Below, in a TED Blog exclusive recorded at TED2010, Sankar explains how his company, Palantir Technologies, helped create software to solve a mystery: Who hacked the Dalai Lama’s email?

Here is the story.

In 2008, an unnamed country received an email from China warning them not to host the Dalai Lama for a scheduled visit. The email was startling for a single reason: The upcoming visit was not public knowledge yet. And so the country brought in a team of data experts to find out where the message had come from and how this sensitive info had been leaked. The team used Palantir’s data analysis tools to help crack the case.

As it turns out, the Dalai Lama’s email had been targeted by spies using a practice known as “spear-fishing” — in which hackers do research on a specific person to create an email that looks like it came from someone they know well. The email includes an attachment that, if opened, gives hackers access to the target’s computer without their knowledge. As Sankar explains, hackers can not only read your email, export documents and send emails as you — they can even turn on your webcam and hear every word you say.

In this case, the hackers had downloaded negotiation documents off the Dalai Lama’s computer.

“These guys literally took the goods while sitting at home in their pajamas,” says Sankar in the talk.

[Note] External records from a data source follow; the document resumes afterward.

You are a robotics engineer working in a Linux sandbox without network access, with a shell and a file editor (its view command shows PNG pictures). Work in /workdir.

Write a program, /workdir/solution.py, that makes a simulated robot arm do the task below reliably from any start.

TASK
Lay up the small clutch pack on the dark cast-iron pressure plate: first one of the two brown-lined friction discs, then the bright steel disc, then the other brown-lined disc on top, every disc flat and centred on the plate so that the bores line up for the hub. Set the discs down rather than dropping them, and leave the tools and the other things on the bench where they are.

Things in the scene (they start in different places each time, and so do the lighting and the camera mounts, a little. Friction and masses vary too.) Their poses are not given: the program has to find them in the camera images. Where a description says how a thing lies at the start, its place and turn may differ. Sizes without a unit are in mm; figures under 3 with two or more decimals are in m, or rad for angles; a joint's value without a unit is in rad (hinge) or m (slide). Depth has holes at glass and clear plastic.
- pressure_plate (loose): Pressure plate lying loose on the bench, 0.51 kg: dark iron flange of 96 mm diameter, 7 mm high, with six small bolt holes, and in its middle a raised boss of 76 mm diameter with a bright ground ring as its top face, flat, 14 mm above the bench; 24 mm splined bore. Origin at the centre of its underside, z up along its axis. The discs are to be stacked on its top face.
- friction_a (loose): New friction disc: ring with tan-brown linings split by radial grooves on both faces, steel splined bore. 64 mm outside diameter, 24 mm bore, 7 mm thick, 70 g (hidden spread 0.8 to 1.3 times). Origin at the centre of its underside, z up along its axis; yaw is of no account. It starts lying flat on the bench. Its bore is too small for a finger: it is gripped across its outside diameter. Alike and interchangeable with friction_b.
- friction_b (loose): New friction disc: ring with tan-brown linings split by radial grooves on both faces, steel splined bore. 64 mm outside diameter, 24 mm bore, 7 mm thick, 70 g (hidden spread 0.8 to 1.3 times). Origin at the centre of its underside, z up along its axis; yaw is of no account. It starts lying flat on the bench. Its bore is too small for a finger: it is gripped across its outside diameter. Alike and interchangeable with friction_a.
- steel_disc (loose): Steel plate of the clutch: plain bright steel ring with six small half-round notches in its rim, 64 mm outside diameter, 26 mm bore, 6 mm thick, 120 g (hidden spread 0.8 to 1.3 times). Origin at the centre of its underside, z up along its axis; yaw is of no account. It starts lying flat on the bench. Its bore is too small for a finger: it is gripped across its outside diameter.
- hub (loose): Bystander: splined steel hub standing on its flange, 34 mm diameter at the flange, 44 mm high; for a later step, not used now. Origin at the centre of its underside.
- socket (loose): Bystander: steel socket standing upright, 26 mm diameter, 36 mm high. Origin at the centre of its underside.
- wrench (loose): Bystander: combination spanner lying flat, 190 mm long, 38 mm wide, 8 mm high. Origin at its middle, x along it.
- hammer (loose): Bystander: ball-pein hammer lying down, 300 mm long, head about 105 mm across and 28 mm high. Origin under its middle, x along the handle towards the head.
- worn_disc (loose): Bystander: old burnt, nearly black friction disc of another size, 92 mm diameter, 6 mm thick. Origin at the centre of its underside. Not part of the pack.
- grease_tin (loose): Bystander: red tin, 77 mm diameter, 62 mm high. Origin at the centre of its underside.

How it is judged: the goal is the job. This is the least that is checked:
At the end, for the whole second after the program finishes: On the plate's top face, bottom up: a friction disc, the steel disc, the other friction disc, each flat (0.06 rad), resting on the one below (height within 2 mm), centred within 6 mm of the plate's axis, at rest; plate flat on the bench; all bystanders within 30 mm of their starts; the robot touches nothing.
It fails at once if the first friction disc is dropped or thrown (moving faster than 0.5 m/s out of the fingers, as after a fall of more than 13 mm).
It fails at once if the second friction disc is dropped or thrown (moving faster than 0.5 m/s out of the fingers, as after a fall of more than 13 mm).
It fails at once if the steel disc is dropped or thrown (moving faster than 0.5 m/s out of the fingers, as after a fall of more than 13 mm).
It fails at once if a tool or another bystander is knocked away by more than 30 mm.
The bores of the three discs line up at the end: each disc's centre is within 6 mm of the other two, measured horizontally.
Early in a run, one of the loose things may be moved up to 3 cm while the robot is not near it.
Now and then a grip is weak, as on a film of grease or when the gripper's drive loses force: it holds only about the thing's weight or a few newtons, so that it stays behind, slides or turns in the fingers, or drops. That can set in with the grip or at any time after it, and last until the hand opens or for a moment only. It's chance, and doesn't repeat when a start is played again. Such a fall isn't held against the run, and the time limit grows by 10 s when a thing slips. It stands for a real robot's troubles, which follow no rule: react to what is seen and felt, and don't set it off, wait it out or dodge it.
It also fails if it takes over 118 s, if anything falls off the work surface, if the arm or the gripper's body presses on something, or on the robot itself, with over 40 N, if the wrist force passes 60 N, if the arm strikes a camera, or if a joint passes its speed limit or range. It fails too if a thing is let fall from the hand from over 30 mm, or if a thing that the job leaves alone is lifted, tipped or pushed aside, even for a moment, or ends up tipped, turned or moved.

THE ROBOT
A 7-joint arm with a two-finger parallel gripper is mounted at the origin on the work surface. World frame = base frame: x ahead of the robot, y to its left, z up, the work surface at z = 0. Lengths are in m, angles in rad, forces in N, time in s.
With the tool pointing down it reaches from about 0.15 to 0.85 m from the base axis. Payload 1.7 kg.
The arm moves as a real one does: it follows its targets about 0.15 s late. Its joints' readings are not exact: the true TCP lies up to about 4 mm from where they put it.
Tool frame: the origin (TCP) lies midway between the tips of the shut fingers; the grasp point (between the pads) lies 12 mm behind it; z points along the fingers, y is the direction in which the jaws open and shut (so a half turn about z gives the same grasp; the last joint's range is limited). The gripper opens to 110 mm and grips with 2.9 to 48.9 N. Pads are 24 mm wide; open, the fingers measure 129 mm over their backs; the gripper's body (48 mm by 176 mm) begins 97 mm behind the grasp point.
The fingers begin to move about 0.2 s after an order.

But in the hands of a team of human data experts, Palantir’s technology helped showed something even more sinister at work. About 1,300 computers in 103 countries had been infected in the same way. The computers belonged to both individuals and companies with interests in Southeast Asia. And this network had existed for a shocking two years before it was made visible.

It’s a story that should warn us all to be very careful when it comes to opening attachments.